Chris McGreal writes: Here are a few questions you won’t hear asked of the parade of Israeli officials crossing US television screens during the current crisis in Gaza:
What would you do if a foreign country was occupying your land?
What does it mean that Israeli cabinet ministers deny Palestine’s right to exist?
What should we make of a prime minister, Binyamin Netanyahu, who as opposition leader in the 1990s was found addressing rallies under a banner reading “Death to Arabs”?These are contentious questions, to be sure, and with complicated answers. But they are relevant to understanding of the Israeli-Palestinian conflict today. They also parallel the issues routinely raised by American journalists with Palestinian officials, pressing to consider how the US would react if it were under rocket fire from Mexico, to explain why Hamas won’t recognise Israel and to repudiate Palestinian anti-Semitism.
But it’s a feature of much mainstream journalism in the US, not just an issue of coverage during the last three weeks of the Gaza crisis, that while one set of questions gets asked all the time, the other is heard hardly at all.

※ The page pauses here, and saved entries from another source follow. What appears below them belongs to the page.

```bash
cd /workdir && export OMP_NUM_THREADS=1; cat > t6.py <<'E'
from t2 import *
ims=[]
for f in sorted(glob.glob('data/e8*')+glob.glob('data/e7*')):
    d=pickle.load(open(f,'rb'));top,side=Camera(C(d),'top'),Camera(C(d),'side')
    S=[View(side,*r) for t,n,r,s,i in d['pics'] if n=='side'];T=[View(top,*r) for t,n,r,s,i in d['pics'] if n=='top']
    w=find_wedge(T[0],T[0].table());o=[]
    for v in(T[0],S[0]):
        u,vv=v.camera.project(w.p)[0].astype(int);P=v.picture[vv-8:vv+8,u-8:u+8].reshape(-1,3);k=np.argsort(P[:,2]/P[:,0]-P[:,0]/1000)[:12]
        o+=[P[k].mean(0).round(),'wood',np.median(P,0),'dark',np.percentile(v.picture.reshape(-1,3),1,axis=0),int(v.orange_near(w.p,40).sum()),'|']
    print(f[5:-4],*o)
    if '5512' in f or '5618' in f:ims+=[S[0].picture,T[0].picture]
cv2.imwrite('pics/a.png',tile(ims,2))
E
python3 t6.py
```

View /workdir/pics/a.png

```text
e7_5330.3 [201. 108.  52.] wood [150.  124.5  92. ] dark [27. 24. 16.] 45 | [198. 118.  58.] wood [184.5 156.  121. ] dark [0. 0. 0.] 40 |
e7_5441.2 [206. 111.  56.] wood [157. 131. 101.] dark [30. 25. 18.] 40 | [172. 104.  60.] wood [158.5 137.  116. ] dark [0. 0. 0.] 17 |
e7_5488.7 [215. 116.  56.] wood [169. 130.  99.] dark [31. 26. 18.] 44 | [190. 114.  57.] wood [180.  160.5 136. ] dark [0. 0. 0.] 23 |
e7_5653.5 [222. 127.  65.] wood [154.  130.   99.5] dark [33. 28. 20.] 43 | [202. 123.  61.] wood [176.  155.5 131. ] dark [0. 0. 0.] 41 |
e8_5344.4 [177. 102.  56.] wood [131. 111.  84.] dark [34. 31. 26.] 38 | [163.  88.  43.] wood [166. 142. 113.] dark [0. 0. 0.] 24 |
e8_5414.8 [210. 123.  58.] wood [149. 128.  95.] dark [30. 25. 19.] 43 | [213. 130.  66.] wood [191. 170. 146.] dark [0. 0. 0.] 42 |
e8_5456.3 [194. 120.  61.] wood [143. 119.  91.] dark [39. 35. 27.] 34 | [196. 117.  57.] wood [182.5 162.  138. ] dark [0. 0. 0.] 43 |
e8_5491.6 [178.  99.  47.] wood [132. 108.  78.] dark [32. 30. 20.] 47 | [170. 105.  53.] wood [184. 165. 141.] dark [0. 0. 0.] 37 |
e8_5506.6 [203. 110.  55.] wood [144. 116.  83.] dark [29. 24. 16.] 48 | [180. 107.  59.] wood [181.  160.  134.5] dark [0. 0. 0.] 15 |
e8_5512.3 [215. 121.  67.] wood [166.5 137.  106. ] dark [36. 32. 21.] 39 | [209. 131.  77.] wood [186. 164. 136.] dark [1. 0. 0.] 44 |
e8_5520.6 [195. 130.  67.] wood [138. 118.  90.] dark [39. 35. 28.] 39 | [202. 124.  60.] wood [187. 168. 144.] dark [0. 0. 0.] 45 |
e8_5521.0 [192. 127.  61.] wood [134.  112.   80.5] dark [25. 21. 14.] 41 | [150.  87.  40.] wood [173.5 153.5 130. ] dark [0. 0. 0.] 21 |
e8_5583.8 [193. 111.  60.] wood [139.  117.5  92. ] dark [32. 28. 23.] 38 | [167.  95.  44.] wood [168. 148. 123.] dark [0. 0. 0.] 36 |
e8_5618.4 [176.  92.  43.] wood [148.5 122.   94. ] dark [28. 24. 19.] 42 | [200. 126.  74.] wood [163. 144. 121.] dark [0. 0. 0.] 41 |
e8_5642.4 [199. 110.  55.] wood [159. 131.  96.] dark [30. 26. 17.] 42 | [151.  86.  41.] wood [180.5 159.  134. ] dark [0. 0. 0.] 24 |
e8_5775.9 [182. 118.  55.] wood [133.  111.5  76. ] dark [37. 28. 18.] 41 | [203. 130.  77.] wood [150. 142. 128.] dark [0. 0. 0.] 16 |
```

In years of reporting from and about Israel, I’ve followed the frequently robust debate in its press about whether Netanyahu really wants a peace deal, about the growing power of right-wing members inside the Israeli cabinet opposed to a Palestinian state, about the creeping air of permanence to the occupation.
So it has been all the more striking to discover a far narrower discourse in Washington and the notoriously pro-Israel mainstream media in the US at a time when difficult questions are more important than ever. John Kerry, the US secretary of state, and a crop of foreign leaders have ratcheted up warnings that the door for the two-state solution is closing, in no small part because of Israel’s actions. But still the difficult questions go unasked. [Continue reading…]
I find his basic premise that predominately pro-Israel coverage is something new to be incorrect. I believe the coverage has always been dominated by pro-Israel news but now it’s actually provided a little more coverage from the Palestinian perspective. Most likely due to the influence of news on the internet. The zionist propaganda can no longer withstand the scrutiny with more accurate and honest reporting originating from non-corporate media. In the past there was no Rula Jebreal or Ayman Mohyeldin even though both were initially silenced. David Gregory treated Netanyahoo like a king (King of the Jews?) and even stated, I think he issued a correction, that Netanyahoo was the leader of the Jewish people.